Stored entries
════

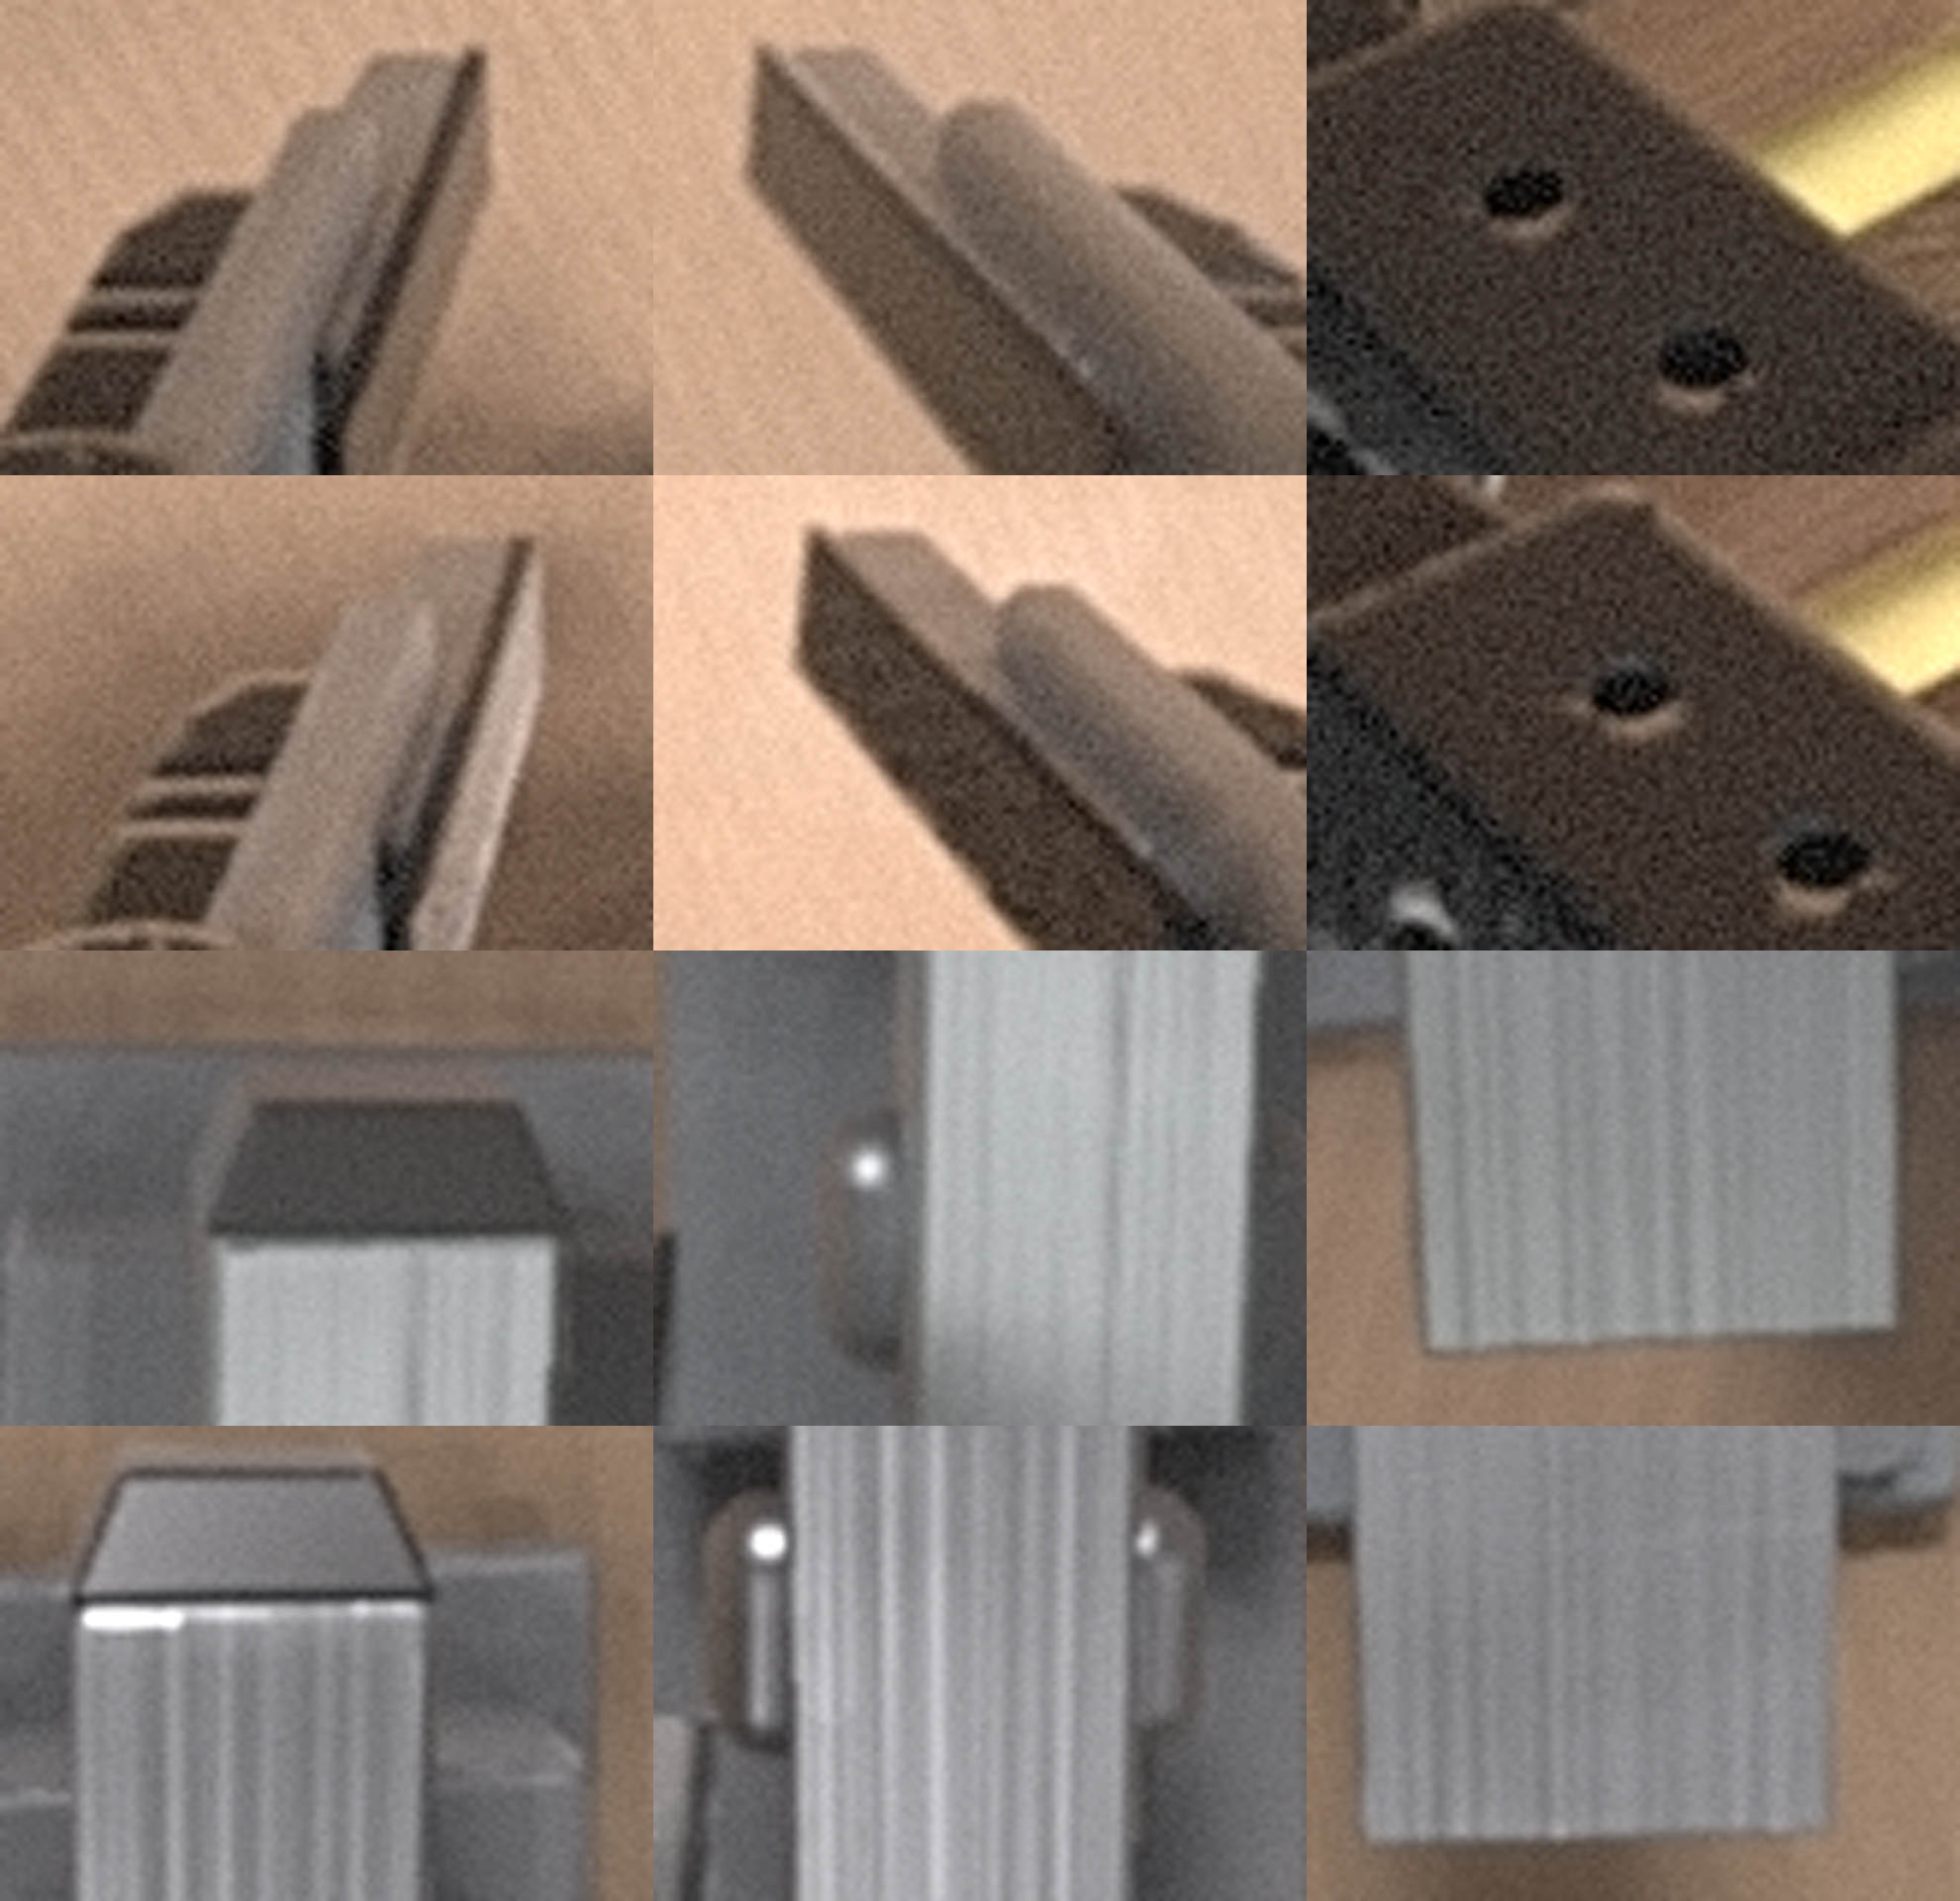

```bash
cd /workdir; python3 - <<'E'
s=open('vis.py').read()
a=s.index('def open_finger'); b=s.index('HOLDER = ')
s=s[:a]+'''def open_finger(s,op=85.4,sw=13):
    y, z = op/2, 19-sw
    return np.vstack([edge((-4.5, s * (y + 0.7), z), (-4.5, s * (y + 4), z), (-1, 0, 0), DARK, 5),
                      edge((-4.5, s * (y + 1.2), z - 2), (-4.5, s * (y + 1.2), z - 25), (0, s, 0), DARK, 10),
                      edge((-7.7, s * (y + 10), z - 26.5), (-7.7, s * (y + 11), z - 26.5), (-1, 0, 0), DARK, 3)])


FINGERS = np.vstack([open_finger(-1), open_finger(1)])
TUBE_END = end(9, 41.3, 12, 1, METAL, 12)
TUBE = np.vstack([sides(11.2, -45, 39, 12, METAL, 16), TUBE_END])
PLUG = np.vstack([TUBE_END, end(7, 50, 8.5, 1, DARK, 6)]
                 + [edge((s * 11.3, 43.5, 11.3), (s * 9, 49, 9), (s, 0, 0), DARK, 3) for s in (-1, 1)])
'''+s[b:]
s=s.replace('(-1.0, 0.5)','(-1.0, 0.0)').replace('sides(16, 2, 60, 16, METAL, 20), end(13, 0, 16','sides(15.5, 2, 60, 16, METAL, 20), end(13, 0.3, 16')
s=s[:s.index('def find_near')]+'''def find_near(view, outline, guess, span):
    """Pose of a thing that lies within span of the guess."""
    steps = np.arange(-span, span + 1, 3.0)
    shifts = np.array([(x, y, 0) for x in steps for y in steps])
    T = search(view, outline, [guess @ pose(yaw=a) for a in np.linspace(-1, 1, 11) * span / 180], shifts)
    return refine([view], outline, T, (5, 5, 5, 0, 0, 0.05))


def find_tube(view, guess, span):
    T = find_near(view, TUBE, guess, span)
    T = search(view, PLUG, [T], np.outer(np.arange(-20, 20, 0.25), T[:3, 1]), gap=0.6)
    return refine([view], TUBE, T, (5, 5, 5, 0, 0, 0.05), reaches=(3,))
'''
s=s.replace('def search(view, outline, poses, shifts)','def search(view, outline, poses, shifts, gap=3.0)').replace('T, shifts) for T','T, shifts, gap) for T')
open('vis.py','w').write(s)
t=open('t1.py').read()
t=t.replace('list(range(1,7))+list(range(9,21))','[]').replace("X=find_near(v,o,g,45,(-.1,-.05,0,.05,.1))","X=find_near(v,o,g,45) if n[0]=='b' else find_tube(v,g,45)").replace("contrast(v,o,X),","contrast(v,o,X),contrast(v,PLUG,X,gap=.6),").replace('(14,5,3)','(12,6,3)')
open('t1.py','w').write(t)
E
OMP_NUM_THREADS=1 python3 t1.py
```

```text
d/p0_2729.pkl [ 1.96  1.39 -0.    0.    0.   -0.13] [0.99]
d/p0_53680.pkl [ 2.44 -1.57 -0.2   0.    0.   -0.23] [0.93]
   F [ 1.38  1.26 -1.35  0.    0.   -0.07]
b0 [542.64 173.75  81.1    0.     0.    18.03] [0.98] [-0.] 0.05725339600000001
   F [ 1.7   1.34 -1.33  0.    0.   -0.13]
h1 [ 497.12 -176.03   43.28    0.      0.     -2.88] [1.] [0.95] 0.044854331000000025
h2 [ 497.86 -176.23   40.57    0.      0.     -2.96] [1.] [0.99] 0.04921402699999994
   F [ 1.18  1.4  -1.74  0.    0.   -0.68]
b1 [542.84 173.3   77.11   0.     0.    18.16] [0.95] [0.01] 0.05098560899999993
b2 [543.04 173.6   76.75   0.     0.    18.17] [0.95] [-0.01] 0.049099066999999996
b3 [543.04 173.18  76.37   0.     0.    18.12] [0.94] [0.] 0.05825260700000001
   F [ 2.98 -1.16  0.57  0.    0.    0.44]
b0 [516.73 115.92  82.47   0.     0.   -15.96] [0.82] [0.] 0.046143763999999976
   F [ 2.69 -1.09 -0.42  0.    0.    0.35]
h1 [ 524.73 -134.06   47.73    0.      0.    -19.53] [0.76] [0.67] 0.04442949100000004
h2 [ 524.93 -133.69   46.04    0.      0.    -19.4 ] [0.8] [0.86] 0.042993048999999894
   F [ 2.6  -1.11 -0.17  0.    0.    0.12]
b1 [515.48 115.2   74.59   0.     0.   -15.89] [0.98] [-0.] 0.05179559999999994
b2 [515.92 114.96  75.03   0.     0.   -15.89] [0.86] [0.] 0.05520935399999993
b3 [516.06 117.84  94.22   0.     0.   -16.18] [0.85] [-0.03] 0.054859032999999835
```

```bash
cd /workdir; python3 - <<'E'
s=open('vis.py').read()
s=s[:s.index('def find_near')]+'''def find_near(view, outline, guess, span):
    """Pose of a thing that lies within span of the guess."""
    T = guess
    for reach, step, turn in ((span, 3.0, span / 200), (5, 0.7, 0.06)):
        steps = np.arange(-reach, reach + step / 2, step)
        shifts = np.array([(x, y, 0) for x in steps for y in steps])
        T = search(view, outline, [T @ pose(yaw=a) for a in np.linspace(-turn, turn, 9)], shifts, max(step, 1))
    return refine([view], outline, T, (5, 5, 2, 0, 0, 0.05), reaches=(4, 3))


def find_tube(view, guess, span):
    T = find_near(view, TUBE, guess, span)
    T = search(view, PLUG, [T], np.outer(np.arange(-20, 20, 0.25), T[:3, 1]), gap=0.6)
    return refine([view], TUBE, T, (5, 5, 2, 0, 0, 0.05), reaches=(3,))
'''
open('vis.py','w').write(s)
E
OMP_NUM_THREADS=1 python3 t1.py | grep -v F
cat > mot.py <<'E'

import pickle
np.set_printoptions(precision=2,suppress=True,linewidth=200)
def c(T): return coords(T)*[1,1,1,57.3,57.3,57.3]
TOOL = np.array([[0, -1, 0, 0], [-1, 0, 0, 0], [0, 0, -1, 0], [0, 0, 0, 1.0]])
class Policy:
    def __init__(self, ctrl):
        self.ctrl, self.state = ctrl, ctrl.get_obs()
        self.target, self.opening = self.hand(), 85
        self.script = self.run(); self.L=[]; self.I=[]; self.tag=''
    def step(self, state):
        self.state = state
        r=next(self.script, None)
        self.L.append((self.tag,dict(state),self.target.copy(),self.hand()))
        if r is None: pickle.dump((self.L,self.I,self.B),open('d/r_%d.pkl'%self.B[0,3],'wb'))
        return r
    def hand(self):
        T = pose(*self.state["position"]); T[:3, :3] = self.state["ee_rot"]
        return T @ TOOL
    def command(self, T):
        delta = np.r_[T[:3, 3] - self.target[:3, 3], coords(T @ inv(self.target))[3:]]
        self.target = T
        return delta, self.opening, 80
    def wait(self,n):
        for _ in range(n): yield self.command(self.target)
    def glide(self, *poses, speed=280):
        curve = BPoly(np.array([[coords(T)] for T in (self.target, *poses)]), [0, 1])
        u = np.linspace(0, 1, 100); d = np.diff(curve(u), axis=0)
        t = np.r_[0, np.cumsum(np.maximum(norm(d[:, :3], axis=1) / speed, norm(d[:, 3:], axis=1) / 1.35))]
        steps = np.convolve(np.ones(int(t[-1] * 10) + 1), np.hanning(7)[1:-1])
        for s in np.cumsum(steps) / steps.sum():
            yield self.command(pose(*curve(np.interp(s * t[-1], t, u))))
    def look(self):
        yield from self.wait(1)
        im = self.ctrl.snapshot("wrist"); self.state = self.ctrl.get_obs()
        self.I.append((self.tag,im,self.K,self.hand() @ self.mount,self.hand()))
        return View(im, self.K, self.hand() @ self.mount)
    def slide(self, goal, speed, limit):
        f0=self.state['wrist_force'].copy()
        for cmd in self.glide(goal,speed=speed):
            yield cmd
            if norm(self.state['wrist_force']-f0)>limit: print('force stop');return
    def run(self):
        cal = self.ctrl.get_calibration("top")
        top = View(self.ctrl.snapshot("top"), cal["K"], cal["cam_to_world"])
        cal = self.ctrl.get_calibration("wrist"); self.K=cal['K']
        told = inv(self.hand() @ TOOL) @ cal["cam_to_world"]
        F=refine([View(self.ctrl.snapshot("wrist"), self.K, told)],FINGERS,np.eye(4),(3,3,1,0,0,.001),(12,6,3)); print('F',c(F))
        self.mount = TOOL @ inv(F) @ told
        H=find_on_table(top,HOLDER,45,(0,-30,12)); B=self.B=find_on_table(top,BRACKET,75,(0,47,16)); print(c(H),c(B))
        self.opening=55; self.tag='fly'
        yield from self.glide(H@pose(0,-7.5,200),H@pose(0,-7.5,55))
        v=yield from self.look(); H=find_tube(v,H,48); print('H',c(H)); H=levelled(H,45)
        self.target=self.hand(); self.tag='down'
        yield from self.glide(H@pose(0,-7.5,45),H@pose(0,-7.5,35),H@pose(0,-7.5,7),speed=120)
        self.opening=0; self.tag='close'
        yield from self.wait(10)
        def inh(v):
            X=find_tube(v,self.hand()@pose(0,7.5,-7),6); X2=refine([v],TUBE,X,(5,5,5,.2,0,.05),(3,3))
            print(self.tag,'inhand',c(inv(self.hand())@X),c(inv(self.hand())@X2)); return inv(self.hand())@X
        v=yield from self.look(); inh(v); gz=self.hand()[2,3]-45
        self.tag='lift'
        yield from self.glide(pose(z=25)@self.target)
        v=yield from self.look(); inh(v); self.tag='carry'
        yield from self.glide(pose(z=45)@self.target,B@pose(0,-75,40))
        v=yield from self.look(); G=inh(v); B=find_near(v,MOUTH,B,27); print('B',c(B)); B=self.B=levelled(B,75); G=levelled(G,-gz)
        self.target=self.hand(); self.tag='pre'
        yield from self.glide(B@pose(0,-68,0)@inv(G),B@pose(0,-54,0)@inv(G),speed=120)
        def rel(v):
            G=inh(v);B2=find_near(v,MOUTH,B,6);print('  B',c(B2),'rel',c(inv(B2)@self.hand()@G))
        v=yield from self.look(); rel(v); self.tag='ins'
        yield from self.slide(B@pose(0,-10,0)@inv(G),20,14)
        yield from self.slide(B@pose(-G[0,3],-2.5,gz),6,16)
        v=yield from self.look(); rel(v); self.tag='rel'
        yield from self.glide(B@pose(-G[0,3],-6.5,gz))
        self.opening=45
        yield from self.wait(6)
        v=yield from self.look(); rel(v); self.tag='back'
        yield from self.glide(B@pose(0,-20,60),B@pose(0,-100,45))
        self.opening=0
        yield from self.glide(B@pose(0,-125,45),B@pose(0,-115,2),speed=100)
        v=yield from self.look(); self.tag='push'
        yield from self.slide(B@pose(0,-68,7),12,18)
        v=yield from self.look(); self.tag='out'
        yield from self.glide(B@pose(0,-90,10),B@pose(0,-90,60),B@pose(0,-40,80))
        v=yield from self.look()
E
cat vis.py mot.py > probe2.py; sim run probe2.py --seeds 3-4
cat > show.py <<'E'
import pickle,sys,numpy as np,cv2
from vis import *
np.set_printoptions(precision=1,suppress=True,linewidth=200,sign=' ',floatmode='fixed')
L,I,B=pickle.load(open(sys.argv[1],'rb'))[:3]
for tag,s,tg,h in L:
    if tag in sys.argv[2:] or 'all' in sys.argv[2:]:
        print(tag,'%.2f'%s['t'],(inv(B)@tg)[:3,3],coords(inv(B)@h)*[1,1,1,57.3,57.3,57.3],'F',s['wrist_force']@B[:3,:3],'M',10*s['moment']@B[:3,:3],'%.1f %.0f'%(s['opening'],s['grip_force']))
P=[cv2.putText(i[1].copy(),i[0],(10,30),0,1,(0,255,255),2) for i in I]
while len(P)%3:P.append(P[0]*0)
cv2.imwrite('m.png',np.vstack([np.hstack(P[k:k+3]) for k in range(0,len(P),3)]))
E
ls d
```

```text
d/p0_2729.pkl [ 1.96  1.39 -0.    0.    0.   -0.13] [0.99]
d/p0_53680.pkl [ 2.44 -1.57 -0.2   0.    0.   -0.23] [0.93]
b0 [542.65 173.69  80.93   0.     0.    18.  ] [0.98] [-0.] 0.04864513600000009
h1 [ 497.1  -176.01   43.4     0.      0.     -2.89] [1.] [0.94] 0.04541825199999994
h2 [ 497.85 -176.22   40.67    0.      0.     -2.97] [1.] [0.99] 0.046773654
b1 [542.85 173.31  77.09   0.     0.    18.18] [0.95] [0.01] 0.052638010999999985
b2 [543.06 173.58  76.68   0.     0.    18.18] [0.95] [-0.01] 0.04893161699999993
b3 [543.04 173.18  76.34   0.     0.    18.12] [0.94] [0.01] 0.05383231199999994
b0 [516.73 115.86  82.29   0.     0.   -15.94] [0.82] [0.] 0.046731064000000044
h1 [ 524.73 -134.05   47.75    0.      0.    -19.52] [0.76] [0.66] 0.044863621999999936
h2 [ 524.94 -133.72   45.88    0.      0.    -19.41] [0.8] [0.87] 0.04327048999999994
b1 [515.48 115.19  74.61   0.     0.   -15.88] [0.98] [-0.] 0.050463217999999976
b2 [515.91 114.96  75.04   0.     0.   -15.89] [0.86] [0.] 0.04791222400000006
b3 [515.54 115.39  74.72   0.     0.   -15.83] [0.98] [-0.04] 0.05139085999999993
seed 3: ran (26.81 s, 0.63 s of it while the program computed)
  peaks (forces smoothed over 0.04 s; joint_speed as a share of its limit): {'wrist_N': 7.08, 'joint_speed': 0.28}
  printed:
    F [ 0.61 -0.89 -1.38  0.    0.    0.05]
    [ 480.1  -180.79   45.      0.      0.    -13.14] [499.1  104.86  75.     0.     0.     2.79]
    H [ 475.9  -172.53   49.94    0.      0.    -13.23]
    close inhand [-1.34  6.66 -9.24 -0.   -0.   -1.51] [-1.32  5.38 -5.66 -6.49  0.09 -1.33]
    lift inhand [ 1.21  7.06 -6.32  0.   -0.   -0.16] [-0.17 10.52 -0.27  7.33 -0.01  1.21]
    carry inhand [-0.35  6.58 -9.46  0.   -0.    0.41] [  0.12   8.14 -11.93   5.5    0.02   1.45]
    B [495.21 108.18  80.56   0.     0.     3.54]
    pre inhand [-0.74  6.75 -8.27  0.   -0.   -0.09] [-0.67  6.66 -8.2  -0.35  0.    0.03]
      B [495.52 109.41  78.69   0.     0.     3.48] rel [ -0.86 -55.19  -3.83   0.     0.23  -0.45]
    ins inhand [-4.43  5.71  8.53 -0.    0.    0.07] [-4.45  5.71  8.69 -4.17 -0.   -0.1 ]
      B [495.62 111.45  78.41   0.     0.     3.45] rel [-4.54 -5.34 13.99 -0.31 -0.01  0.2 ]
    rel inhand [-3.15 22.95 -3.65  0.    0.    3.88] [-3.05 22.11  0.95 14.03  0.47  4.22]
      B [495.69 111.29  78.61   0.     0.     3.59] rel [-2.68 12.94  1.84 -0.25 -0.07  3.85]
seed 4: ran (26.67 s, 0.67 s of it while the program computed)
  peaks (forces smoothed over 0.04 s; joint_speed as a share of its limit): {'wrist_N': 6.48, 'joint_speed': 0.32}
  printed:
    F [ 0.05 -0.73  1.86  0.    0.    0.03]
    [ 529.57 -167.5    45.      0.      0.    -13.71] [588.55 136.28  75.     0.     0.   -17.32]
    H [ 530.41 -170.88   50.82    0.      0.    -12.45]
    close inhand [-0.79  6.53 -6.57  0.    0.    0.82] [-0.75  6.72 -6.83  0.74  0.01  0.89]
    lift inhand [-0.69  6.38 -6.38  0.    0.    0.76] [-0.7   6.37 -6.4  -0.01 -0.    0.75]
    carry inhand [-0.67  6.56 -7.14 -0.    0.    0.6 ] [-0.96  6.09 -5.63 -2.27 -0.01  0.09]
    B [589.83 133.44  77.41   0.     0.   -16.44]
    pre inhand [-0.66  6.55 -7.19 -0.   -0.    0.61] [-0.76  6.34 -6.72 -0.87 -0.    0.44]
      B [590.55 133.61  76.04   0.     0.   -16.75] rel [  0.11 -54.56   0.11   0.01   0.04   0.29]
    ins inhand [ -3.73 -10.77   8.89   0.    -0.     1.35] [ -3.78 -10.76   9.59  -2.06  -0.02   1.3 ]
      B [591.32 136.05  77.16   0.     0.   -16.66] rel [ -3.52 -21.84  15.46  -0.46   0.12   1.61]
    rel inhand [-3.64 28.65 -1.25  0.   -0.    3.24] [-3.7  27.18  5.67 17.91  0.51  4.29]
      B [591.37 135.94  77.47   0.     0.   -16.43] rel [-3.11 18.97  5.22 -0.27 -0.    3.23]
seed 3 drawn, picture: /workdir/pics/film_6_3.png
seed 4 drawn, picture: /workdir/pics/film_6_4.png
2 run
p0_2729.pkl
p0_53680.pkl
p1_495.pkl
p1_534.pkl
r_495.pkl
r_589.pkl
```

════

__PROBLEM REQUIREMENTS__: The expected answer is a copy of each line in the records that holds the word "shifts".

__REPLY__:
    shifts = np.array([(x, y, 0) for x in steps for y in steps])
    T = search(view, outline, [guess @ pose(yaw=a) for a in np.linspace(-1, 1, 11) * span / 180], shifts)
s=s.replace('def search(view, outline, poses, shifts)','def search(view, outline, poses, shifts, gap=3.0)').replace('T, shifts) for T','T, shifts, gap) for T')
        shifts = np.array([(x, y, 0) for x in steps for y in steps])
        T = search(view, outline, [T @ pose(yaw=a) for a in np.linspace(-turn, turn, 9)], shifts, max(step, 1))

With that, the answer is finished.